Maverick looked at the little earnest man, and laughed a hearty, cheering sort of laugh that was like pouring oil into a wound. Jack stared with wide-open eyes.
"I've been to hear Rantley two or three times,--he's going about lecturing, you know,--but I don't see as he has any very good plan for getting work on its legs again. Then I've listened to the parson this winter, to please the old lady; and he is sure all this is a judgment for our sins. Seems to me, judgment went a little askew: why doesn't it touch Eastman and such fellows?"
"Has nothing been done?" asked Jack. "I have heard no business gossip for the last three months. Can't it be proved that he was a defaulter?"
"Perhaps it could. The old lady was reading the other morning about the scapegoat being sent into the wilderness with everybody's sins on his head; and I guess they'd rather have _him_ off somewhere, and pack the trouble on him. He might tell too much if he was here. They couldn't get the money back, even if he has it; but no one ever will believe that David Lawrence profited by it. That money belongs to the people of Yerbury, who have earned it, and saved it; and I say thieving and roguery have more to do with hard times than 'surplus of labor.' The big men have taken the money that belonged to the little ones."
"None of the Lawrence estate has been settled, I suppose?" asked Jack.
"Every thing is for sale. The mortgage on the big house is to be foreclosed, also on the mill I believe. I declare to you, Darcy, it makes my heart ache to see those dumb spindles, and the great silent engine standing like a mourner at a funeral. Come now, why should Hope Mills go to ruin, and Yerbury fall to pieces, while you and Maverick go and build up Florida? Wouldn't the money and the energy do something here?"
Cameron's eyes looked out of their overhanging thatch with a puzzled, thoughtful expression, as if there must be a solution to the mystery.
Jack was startled. Building up Florida looked feasible, but building up Yerbury--
"Then you will not go with us?" said Maverick with a half-laugh.
"I've my little home clear of debt, and a trifle at interest; and over in Yerbury churchyard there are two graves dear to me and my old lady. It would break her heart to leave them. And sometimes, Maverick, I thank God, that I've no sons to grow up tramps or worse. No, I'll stay here, and fight through somehow."
They were silent for several minutes, each one tugging at the knotty problem. Then Cameron rose, reached out for the phial of medicine, drove his slouch-hat down over his forehead, and walked toward the door.
"Drop in and see us, Jack, after you have thought it over a bit. Mother's always had a warm corner in her heart for you.--Morning, doctor;" and, nodding, he closed the door behind him.
CHAPTER XI.
JACK and Maverick glanced at each other, a long, searching, questioning glance.
"Given twenty or forty moderate fortunes, instead of the one great one," said Jack slowly.
"And you have a greater amount of general prosperity and happiness."

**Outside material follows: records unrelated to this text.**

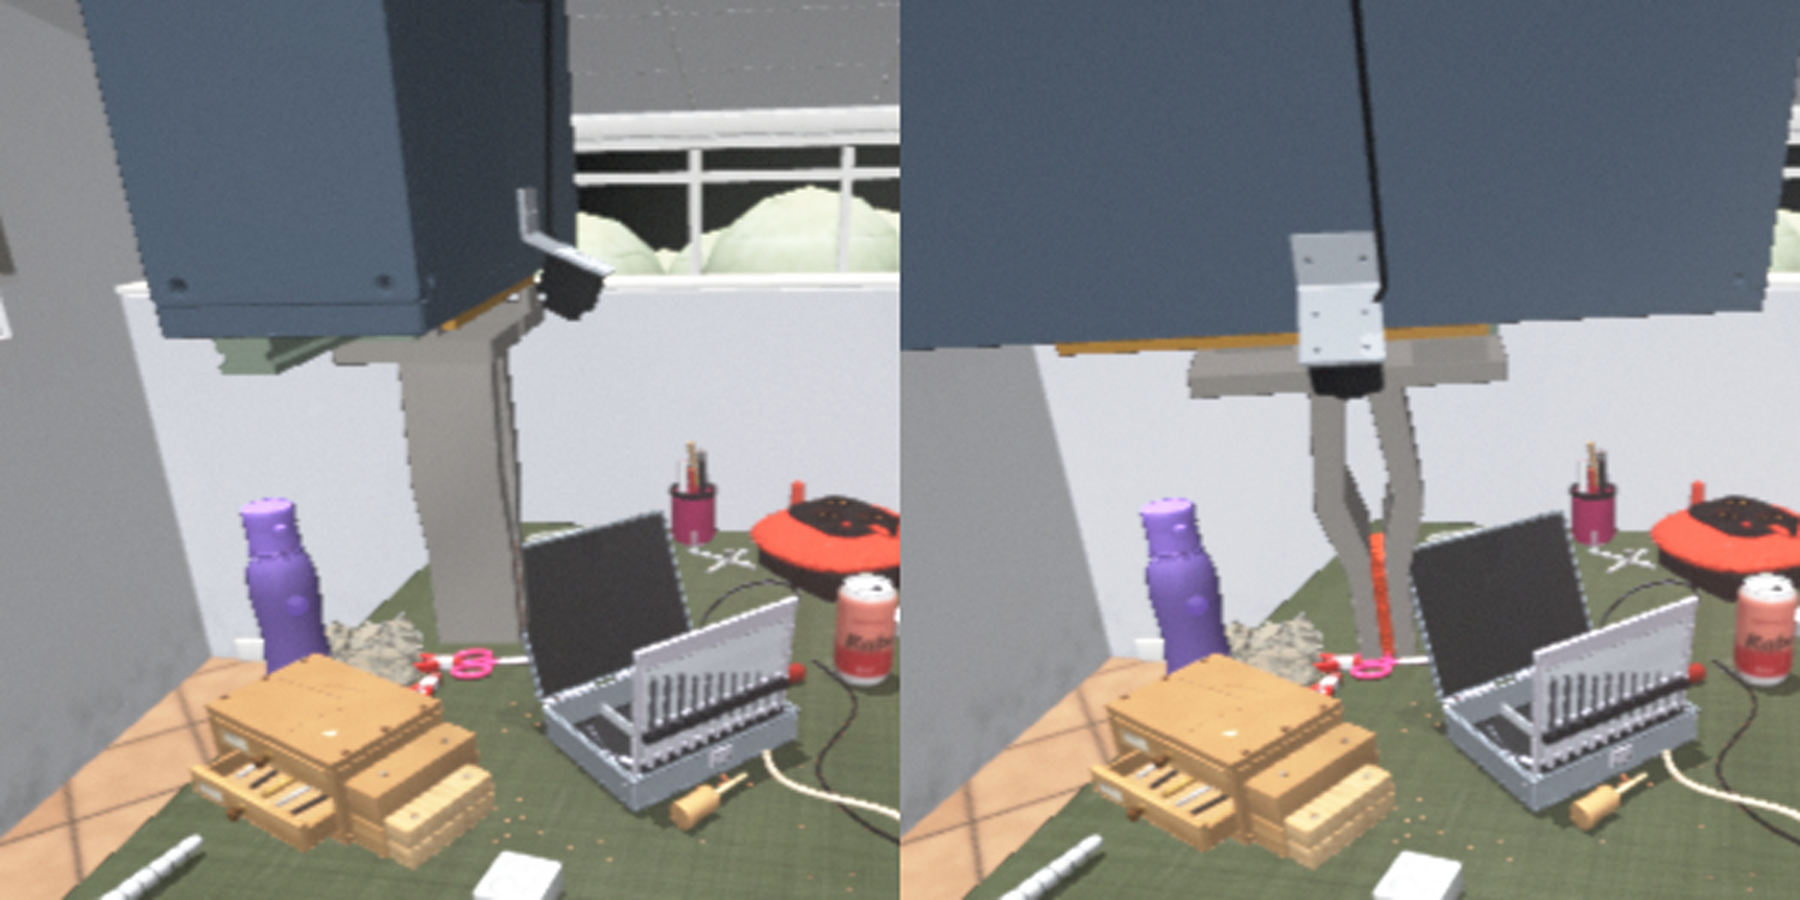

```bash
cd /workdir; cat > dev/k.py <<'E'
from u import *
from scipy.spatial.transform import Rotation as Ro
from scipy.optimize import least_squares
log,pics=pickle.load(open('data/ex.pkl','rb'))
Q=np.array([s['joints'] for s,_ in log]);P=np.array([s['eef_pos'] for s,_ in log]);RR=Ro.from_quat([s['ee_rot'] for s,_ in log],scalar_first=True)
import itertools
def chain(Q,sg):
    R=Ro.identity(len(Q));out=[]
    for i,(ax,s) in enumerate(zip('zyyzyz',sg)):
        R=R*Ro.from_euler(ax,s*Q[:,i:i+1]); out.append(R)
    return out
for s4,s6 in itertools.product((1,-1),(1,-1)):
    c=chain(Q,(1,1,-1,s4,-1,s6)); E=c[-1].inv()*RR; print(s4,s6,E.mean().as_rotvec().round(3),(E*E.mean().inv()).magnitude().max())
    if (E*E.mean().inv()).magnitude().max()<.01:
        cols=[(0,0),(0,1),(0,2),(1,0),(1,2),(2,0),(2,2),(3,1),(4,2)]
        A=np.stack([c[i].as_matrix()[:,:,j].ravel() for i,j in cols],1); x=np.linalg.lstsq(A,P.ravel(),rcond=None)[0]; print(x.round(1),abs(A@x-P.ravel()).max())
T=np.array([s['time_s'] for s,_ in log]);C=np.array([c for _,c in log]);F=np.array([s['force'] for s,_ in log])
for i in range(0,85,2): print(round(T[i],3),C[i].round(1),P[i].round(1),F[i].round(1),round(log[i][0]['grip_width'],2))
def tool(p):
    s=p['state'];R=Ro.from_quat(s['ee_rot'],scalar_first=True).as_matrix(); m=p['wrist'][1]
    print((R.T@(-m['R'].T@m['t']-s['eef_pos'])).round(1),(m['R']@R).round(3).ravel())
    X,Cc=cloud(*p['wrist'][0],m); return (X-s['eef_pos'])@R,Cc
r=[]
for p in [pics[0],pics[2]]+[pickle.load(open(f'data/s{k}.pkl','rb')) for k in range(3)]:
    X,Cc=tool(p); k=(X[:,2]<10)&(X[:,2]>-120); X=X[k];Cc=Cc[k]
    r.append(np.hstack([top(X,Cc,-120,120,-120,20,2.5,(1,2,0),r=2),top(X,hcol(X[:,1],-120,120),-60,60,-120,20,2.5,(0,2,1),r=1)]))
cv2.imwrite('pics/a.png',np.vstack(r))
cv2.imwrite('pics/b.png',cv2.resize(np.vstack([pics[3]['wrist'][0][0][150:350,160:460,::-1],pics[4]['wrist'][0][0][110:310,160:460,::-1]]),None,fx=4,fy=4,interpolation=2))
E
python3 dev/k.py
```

"Co-operation," continued Jack.
"And now, if you don't mind, you may take a walk with me," said Maverick. "Office-hours are over, and I have some rather serious cases on hand. Jerry's gone lame, stuck a nail in his foot, so I console myself with pedestrian theories."
"All right. I may need a pilot."
It was a mid-April day; but spring was late, and every thing looked bleak to Jack after his Southern sojourn. Certainly it was quite different from the trim little town of Jack's boyhood. The blight of poverty and thriftlessness had fallen upon it. There were piles of refuse in the streets, still half frozen; there were muddy stoops and shabby hall-doors, and broken area-palings, and now and then a window patched up with paper or rags. For though there may be much high theorizing and preaching on the two or three exceptional men who have lifted themselves out of dens of poverty, and come through great tribulation, there are thousands who work out nothing but blind destruction and utter shipwreck, and who in frantic efforts for salvation drag down those nearest and dearest, as a drowning man may clutch at his own brother.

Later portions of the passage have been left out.